For Lee it was a night of anxiety. He had saved his trains and perhaps delayed a showdown by holding McClellan east of the mountain, but he had done this at a cost of nearly 3000 of his hard-core veterans. What was more, he knew he could do it no longer: Hill and Longstreet both reported that the gap could not be held past daylight, and defeat here on the mountain would mean annihilation. The only thing to do, Lee saw, was to adopt the plan Old Pete had favored so argumentatively the night before. Gone were his hopes for an invasion of Pennsylvania, the destruction of the Susquehanna bridge, the descent on Philadelphia, Baltimore, or the Union capital. Gone too was his hope of relieving Maryland of what he called her foreign yoke. Outnumbered worse than four to one, this half of the army—which in fact was barely more than a third: fourteen brigades out of the total forty—would have to retreat across the Potomac, and the other half would have to abandon its delayed convergence on Harpers Ferry.

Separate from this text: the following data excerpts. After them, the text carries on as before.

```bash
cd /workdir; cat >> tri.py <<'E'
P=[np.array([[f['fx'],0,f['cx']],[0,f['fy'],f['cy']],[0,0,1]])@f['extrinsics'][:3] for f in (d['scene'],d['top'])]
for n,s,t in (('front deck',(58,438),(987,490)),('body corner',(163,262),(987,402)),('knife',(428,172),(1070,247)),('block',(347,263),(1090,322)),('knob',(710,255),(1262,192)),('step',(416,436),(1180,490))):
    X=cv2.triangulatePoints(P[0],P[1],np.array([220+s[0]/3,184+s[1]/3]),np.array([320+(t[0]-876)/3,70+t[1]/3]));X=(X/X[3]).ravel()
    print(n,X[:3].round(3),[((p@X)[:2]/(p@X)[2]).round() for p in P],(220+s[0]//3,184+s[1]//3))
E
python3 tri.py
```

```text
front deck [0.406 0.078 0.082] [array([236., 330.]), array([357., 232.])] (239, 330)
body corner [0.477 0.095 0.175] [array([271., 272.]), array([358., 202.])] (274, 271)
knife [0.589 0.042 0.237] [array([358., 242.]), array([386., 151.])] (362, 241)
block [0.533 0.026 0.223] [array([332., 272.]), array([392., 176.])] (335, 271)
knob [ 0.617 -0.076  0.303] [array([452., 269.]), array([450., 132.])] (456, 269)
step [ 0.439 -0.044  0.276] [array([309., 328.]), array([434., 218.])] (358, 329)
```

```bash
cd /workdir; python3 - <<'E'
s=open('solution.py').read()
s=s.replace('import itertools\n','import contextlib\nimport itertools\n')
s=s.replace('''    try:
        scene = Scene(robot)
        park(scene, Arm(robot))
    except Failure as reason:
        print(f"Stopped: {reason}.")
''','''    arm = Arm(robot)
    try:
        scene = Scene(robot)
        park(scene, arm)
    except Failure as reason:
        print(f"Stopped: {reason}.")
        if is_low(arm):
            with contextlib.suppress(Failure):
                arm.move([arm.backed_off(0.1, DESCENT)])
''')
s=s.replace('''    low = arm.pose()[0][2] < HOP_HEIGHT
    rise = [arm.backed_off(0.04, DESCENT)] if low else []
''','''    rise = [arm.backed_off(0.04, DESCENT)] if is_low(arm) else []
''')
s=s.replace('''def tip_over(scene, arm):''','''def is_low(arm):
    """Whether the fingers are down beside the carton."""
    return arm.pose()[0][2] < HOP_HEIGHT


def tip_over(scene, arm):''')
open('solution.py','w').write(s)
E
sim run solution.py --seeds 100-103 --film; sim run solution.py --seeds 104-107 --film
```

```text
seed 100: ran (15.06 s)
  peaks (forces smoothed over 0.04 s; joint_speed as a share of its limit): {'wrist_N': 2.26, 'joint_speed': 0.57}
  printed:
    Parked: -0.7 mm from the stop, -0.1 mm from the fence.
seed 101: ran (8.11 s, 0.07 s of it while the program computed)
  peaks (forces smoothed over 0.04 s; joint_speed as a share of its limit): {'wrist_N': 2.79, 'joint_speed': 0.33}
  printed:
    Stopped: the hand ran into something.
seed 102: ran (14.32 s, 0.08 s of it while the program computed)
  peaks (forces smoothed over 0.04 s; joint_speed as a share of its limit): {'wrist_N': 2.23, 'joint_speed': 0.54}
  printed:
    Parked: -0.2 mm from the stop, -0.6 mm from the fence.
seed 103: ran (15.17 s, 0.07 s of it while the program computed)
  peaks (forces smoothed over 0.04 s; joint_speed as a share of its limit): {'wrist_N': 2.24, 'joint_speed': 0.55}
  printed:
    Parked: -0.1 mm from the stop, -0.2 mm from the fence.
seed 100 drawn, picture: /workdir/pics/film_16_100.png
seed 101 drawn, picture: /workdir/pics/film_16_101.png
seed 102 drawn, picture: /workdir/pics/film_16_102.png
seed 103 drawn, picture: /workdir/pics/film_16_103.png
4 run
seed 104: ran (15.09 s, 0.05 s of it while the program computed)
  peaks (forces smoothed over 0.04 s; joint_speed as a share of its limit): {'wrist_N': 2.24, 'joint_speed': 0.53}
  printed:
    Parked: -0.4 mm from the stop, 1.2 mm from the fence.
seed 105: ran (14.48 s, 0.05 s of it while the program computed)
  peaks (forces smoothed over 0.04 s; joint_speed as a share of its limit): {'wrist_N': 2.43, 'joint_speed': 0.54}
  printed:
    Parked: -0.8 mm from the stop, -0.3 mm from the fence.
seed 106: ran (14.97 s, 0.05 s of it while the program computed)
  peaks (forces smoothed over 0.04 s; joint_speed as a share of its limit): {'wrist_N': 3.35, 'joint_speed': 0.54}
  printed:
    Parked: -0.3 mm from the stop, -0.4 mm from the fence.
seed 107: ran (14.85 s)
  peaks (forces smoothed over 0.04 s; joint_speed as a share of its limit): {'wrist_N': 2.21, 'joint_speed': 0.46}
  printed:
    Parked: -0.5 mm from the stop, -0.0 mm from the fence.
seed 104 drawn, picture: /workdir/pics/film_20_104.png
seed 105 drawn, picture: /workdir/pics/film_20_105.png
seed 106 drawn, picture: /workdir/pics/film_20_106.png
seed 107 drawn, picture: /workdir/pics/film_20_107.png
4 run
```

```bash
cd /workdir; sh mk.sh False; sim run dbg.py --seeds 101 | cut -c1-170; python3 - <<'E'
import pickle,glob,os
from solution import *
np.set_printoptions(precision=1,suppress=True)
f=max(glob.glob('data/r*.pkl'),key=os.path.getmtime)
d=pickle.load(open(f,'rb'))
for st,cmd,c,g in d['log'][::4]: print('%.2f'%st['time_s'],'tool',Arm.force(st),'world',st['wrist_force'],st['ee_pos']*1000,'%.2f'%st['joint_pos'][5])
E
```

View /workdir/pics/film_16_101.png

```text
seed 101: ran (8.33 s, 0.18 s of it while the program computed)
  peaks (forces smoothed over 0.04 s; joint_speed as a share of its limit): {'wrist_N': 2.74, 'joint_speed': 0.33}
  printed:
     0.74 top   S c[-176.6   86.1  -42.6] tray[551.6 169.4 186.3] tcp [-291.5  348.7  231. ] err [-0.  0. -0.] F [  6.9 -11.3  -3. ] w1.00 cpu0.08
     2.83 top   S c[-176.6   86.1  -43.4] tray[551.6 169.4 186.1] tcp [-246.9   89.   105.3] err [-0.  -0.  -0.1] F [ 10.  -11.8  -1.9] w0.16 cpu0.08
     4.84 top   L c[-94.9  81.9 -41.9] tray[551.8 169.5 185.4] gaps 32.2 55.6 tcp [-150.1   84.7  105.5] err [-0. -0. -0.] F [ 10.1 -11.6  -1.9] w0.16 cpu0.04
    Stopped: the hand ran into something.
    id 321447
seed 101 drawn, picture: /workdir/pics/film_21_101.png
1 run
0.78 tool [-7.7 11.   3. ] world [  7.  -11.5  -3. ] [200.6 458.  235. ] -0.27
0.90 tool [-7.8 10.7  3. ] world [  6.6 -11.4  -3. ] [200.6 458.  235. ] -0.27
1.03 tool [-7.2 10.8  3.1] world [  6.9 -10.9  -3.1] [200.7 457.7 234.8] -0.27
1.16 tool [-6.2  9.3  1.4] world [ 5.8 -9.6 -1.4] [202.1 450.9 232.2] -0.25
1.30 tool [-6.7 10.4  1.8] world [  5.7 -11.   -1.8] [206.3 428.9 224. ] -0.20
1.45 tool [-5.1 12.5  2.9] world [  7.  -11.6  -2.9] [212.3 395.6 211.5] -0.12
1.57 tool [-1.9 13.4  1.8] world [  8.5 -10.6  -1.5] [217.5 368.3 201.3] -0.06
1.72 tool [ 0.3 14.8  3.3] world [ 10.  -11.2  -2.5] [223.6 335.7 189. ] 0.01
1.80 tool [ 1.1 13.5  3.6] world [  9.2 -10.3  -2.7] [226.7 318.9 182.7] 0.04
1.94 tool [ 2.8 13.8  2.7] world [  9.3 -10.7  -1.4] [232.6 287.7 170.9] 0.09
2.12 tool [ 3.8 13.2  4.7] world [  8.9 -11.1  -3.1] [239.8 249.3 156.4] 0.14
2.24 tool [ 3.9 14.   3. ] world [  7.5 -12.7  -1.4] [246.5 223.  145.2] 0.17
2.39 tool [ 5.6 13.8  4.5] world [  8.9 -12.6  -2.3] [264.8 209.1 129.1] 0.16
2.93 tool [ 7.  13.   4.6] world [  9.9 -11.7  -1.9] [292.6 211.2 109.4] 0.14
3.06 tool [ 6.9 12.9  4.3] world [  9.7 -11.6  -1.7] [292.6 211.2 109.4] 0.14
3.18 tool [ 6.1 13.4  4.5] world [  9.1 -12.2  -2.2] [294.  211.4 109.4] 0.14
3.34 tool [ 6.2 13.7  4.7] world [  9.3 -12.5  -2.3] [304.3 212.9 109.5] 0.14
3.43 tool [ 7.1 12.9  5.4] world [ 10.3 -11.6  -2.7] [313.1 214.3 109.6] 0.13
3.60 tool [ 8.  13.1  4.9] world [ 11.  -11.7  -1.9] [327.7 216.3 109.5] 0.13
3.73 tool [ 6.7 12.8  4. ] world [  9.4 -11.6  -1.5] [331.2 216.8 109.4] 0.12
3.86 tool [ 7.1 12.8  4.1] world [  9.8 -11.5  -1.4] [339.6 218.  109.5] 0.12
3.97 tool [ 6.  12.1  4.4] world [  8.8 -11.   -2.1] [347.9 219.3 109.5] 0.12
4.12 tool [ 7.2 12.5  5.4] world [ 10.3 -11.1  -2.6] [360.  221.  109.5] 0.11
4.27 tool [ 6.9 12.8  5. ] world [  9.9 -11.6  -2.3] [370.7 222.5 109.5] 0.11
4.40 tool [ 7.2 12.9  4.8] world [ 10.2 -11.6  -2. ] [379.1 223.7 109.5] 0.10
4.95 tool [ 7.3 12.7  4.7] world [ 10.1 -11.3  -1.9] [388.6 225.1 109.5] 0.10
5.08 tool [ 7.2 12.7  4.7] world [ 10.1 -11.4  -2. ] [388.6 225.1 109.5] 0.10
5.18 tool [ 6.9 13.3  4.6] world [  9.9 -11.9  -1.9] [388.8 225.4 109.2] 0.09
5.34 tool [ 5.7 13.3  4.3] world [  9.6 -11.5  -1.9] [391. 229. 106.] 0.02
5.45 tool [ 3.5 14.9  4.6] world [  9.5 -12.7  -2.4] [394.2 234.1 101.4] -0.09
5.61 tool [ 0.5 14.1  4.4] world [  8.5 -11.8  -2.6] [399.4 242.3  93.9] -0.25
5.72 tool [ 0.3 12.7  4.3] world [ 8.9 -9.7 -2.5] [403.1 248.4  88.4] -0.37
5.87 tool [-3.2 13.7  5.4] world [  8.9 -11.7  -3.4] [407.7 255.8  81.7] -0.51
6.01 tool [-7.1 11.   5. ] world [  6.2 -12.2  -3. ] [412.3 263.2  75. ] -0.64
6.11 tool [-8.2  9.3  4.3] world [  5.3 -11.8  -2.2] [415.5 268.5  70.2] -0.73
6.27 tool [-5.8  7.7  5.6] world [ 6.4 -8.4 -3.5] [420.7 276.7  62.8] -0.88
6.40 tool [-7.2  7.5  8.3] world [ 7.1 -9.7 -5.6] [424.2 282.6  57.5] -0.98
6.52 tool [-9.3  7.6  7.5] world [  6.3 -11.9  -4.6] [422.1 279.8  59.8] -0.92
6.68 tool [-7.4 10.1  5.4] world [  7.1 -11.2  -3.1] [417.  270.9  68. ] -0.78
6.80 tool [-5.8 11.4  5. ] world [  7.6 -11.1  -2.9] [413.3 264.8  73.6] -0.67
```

For Jackson and Walker this would not be difficult, but McLaws was already in the gravest danger. Soon after nightfall Lee sent him a message admitting defeat: “The day has gone against us and this army will go by Sharpsburg and cross the river. It is necessary for you to abandon your position tonight.” McLaws of course would not be able to do this over the Ferry bridge, which was held by the Federal garrison; he would have to cross the Potomac farther upstream. Lee urged him, however, to do this somewhere short of Shepherdstown, which was just in rear of Sharpsburg. He wanted that ford clear for his own command, which would be retreating with McClellan’s victorious army hard on its heels.

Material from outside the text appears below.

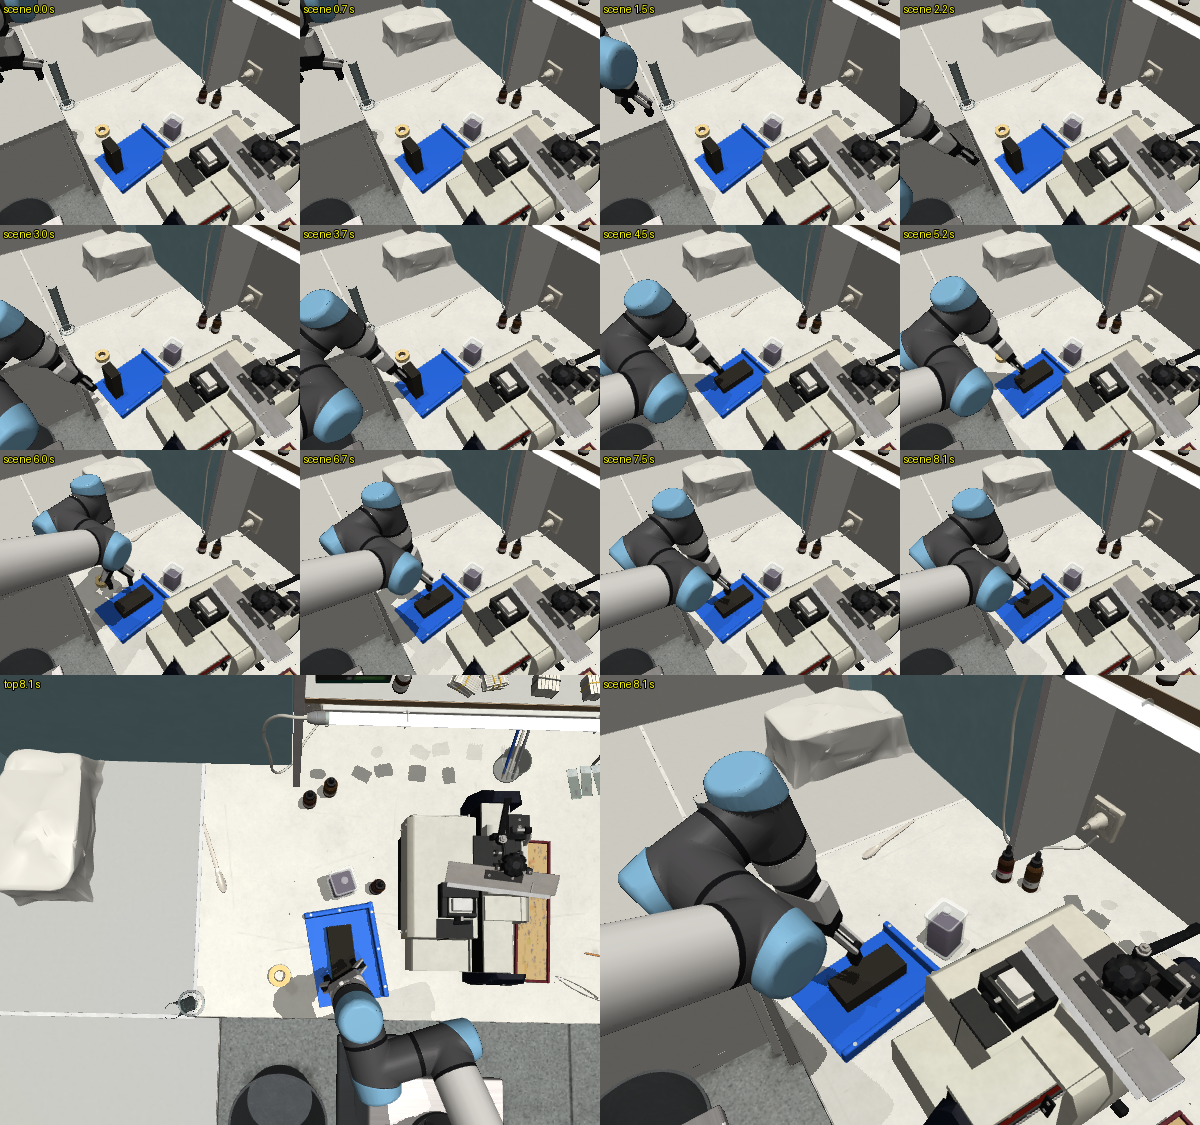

The evacuation began with Hill, followed by Longstreet; the cavalry brought up the rear. Obliged to abandon his dead and many of his wounded there on the mountain where they had fallen, Lee did not announce that he intended to withdraw across the Potomac, nor did he tell the others that he had instructed McLaws to abandon Maryland Heights. But news that arrived while the retreat was just getting under way confirmed the wisdom, indeed the necessity, of his decision. Cramp-ton’s Gap, six miles south, had been lost by the troopers sent to defend it: which not only meant that the Federals were pouring through, directly in rear of McLaws, but also that they were closer to Sharpsburg than Hill and Longstreet were. Unable to count any longer on McClellan’s accustomed caution and hesitation, Lee saw that the march would have to be hard and fast, encumbered though he was with all his trains, if he was to get there first. Whereupon, with the situation thus at its worst and his army in graver danger of piecemeal annihilation than ever, Lee displayed for the first time a side to his nature that would become more evident down the years. He was not only no less audacious in retreat than in advance, but he was also considerably more pugnacious, like an old gray wolf wanting nothing more than half a chance to turn on whoever or whatever tried to crowd him as he fell back. And presently he got it.